The Skibbereen father hereupon tore open his grey or unclean anyhow
shirt with his two hands and scratched away at his chest on which was to be
seen an image tattooed in blue Chinese ink, intended to represent an anchor.
-- There was lice in that bunk in Bridgwater, he remarked. Sure as
nuts. I must get a wash tomorrow or next day. It's them black lads I objects
to. I hate those buggers. Sucks your blood dry, they does.
Seeing they were all looking at his chest, he accommodatingly dragged
his shirt more open so that, on top of the time honoured symbol of the
mariner's hope and rest, they had a full view of the figure 16 and a young
man's sideface looking frowningly rather.
-- Tattoo, the exhibitor explained. That was done when we were lying
becalmed off Odessa in the Black Sea under Captain Dalton Fellow the name of
Antonio done that. There he is himself, a Greek.
-- Did it hurt much doing it? one asked the sailor.
That worthy, however, was busily engaged in collecting round the
someway in his. Squeezing or...
-- See here, he said, showing Antonio. There he is, cursing the mate.
And there he is now, he added. The same fellow, pulling the skin with his
fingers, some special knack evidently, and he laughing at a yarn.
And in point of fact the young man named Antonio's livid face did
actually look like forced smiling and the curious effect excited the
unreserved admiration of everybody, including Skin-the-Goat who this time
stretched over.
-- Ay, ay, sighed the sailor, looking down on his manly chest. He's
gone too. Ate by sharks after. Ay, ay.
He let go of the skin so that the profile resumed the normal expression
of before.
-- Neat bit of work, longshoreman one said.
-- And what's the number for? loafer number two queried.

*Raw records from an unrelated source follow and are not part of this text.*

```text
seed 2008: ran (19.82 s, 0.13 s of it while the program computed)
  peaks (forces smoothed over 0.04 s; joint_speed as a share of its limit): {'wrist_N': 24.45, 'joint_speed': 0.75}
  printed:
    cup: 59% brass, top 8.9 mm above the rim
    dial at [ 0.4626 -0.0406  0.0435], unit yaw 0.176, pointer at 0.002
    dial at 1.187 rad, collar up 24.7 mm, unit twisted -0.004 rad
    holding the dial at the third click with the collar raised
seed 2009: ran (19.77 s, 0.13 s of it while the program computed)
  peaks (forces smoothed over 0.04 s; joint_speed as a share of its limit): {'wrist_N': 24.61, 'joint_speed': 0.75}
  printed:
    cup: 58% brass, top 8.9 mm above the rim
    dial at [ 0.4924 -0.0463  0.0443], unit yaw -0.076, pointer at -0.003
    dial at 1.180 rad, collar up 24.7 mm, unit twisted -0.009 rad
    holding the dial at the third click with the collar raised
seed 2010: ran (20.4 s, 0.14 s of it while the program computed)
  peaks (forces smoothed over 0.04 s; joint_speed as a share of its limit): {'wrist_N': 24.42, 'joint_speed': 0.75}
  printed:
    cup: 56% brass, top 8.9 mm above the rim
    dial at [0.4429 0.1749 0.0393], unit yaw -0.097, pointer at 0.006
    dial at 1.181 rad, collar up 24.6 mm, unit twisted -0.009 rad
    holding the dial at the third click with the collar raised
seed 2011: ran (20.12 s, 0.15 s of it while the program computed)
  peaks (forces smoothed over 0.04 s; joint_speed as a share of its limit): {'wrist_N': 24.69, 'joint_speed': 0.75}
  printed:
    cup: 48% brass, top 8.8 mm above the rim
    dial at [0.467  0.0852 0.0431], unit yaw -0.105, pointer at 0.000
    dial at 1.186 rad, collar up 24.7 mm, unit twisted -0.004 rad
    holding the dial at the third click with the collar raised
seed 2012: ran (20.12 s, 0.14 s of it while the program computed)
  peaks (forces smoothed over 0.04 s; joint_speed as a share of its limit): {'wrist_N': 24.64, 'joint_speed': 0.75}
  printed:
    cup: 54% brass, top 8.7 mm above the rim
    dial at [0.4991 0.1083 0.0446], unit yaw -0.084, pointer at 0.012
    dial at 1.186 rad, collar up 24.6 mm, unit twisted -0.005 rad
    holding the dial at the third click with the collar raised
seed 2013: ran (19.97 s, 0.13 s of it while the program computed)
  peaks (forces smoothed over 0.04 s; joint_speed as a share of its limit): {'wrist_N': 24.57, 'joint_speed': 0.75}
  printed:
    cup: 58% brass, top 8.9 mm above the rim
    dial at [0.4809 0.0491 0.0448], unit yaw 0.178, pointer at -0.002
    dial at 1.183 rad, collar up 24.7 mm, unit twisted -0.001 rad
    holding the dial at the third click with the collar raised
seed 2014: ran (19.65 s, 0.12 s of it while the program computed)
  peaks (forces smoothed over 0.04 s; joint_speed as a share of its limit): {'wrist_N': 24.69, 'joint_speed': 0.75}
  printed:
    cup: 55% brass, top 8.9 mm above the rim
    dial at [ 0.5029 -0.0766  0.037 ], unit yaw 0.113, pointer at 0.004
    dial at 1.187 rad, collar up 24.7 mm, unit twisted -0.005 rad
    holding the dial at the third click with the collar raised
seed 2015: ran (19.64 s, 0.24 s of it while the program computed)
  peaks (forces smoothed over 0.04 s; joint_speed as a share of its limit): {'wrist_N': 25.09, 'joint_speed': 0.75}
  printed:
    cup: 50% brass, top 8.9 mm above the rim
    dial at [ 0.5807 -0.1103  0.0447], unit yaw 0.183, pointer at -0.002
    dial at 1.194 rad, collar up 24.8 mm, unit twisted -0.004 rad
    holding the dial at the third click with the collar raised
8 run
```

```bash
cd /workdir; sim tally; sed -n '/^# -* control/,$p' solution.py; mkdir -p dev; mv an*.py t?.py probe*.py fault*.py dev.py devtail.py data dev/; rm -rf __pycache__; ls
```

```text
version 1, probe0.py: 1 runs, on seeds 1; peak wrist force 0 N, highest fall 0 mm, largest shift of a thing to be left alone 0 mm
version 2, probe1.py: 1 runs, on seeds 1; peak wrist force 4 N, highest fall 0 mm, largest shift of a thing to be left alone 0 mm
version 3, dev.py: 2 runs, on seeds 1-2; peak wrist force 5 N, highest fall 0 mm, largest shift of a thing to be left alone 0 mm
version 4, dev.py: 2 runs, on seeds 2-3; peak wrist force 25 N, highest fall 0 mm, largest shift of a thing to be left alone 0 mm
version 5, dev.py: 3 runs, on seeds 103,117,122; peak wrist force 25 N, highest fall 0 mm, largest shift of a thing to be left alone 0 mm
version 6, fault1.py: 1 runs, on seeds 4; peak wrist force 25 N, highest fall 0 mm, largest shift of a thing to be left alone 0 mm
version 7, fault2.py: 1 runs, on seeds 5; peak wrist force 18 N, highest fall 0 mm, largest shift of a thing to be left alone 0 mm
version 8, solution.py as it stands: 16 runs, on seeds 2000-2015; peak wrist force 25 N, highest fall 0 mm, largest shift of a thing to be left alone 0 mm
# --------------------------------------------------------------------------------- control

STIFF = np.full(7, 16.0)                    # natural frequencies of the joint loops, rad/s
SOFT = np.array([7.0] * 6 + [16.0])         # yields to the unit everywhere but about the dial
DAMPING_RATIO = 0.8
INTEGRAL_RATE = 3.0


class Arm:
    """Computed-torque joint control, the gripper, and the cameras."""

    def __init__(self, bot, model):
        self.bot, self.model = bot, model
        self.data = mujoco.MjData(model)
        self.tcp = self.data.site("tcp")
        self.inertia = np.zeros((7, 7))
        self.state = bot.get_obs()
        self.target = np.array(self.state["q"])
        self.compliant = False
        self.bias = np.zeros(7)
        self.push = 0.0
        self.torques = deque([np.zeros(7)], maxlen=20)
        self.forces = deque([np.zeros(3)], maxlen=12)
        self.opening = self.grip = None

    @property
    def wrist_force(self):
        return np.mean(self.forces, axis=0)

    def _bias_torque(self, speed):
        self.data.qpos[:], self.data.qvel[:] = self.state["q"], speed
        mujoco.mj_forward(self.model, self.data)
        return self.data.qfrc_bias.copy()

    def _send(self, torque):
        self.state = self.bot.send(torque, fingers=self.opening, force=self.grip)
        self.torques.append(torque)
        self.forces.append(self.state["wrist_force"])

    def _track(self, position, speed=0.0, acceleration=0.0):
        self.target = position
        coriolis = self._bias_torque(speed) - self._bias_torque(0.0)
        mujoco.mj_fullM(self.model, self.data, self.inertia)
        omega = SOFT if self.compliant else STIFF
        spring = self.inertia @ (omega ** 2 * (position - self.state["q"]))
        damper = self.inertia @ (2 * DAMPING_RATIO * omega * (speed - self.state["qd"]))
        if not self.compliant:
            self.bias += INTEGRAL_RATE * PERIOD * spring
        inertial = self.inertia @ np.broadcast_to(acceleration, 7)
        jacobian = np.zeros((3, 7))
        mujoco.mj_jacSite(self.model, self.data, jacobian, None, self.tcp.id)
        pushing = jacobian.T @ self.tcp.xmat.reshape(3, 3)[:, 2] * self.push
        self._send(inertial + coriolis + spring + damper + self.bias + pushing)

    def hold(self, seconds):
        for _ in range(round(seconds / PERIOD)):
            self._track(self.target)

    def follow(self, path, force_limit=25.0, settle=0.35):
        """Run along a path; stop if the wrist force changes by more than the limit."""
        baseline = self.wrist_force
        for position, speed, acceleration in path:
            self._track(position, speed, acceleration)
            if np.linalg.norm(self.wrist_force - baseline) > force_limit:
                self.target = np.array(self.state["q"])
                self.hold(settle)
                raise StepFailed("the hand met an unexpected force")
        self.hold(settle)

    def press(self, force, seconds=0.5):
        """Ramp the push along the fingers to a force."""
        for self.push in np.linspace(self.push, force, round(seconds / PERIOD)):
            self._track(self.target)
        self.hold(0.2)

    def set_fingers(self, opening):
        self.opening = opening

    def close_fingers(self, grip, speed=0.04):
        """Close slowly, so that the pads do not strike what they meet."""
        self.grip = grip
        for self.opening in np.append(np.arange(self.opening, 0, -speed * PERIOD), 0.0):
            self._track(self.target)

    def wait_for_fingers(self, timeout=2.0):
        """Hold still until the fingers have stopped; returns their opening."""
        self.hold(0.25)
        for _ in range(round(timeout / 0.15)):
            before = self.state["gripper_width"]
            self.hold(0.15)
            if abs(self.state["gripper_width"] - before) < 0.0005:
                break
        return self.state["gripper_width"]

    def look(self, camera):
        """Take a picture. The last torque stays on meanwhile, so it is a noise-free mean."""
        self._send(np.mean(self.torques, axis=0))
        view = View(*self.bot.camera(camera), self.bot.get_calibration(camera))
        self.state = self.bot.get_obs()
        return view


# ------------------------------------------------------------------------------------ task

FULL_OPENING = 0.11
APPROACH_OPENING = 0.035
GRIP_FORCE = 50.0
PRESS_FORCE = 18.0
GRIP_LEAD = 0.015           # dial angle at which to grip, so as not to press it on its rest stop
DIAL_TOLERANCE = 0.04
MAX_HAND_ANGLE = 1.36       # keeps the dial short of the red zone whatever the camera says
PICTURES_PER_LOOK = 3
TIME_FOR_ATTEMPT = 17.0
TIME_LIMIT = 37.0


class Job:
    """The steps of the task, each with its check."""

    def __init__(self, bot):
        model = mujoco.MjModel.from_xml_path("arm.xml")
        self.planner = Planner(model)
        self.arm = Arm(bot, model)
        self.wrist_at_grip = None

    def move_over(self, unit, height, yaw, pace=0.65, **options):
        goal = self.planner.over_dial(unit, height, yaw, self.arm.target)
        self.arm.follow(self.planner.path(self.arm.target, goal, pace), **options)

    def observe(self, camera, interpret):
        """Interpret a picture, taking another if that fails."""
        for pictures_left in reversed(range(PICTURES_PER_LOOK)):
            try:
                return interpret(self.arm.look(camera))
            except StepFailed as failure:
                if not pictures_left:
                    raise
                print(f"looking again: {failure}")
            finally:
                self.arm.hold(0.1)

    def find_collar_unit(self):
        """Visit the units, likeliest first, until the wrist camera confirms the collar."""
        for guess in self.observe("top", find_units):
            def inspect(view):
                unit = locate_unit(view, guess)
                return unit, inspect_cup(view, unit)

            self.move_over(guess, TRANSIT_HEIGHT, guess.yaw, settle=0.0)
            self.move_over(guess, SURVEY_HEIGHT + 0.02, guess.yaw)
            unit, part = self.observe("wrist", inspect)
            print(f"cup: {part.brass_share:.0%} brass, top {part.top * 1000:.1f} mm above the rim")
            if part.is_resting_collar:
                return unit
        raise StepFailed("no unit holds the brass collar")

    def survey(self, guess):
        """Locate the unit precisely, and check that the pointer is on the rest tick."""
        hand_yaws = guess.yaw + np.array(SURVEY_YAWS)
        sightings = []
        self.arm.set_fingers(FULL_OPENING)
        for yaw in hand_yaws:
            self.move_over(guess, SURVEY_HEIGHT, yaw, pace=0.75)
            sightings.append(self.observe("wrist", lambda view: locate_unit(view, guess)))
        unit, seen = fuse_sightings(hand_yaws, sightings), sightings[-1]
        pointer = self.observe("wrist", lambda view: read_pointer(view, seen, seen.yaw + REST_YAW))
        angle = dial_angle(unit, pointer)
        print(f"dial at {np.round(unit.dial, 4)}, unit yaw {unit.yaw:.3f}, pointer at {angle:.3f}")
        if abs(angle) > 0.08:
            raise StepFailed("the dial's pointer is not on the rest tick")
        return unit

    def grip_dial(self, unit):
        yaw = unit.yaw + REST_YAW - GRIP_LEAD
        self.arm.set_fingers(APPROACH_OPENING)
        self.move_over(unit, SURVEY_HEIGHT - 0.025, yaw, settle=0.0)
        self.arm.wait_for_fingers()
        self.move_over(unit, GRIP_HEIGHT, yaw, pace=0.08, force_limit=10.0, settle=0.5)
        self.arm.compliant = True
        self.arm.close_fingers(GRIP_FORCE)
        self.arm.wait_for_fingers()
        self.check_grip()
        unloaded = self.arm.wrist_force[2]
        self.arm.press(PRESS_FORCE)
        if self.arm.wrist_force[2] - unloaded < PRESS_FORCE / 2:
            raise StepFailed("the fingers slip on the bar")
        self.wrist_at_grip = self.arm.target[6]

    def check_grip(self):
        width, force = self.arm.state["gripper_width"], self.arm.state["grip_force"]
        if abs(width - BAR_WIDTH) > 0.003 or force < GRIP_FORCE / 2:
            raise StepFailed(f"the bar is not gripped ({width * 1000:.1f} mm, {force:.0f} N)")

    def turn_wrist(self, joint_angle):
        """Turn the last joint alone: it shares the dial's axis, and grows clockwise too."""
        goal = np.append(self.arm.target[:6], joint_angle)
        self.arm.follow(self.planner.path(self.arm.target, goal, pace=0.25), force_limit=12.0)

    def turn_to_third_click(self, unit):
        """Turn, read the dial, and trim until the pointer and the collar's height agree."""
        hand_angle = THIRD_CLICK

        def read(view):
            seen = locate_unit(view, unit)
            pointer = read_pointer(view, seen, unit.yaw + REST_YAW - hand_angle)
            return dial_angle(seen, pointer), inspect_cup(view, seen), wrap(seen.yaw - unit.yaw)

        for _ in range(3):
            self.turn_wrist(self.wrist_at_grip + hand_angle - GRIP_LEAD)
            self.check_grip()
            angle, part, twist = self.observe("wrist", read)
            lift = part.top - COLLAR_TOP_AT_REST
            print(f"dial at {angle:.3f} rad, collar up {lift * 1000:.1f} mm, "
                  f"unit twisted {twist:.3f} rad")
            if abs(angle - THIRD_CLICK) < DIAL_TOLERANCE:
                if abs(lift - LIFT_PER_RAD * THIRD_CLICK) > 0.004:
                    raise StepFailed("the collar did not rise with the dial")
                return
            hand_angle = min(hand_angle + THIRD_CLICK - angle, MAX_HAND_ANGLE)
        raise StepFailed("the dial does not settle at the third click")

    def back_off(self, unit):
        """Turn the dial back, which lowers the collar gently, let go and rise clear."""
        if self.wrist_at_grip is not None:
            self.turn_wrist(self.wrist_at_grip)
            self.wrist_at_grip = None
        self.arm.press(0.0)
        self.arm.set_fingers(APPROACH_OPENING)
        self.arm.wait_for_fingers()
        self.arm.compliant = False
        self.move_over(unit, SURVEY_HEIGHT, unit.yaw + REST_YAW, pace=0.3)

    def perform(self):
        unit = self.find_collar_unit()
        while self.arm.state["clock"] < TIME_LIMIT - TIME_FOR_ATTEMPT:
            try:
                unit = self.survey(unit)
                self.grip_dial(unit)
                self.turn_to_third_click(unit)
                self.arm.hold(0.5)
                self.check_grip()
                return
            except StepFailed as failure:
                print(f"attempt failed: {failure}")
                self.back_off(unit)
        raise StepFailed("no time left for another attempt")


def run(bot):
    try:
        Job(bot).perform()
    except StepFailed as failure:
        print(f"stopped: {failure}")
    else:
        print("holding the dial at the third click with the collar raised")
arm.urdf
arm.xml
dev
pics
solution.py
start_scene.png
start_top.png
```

-- Eaten alive? a third asked the sailor.
-- Ay, ay, sighed again the latter personage, more cheerily this time,
with some sort of a half smile, for a brief duration only, in the direction
of the questioner about the number. A Greek he was.
And then he added, with rather gallowsbird humour, considering his
alleged end:
-- As bad as old Antonio,
For he left me on my ownio.
The face of a streetwalker, glazed and haggard under a black straw hat,
peered askew round the door of the shelter, palpably reconnoitring on her
own with the object of bringing more grist to her mill. Mr Bloom, scarcely
knowing which way to look, turned away on the moment, flusterfied but
outwardly calm, and picking up from the table the pink sheet of the Abbey
street organ which the jarvey, if such he was, had laid aside, he picked it
up and looked at the pink of the paper though why pink? His reason for so
doing was he recognised on the moment round the door the same face he had
caught a fleeting glimpse of that afternoon on Ormond Quay, the partially
idiotic female, namely, of the lane, who knew the lady in the brown costume
does be with you (Mrs B.), and begged the chance of his washing. Also why
washing, which seemed rather vague than not?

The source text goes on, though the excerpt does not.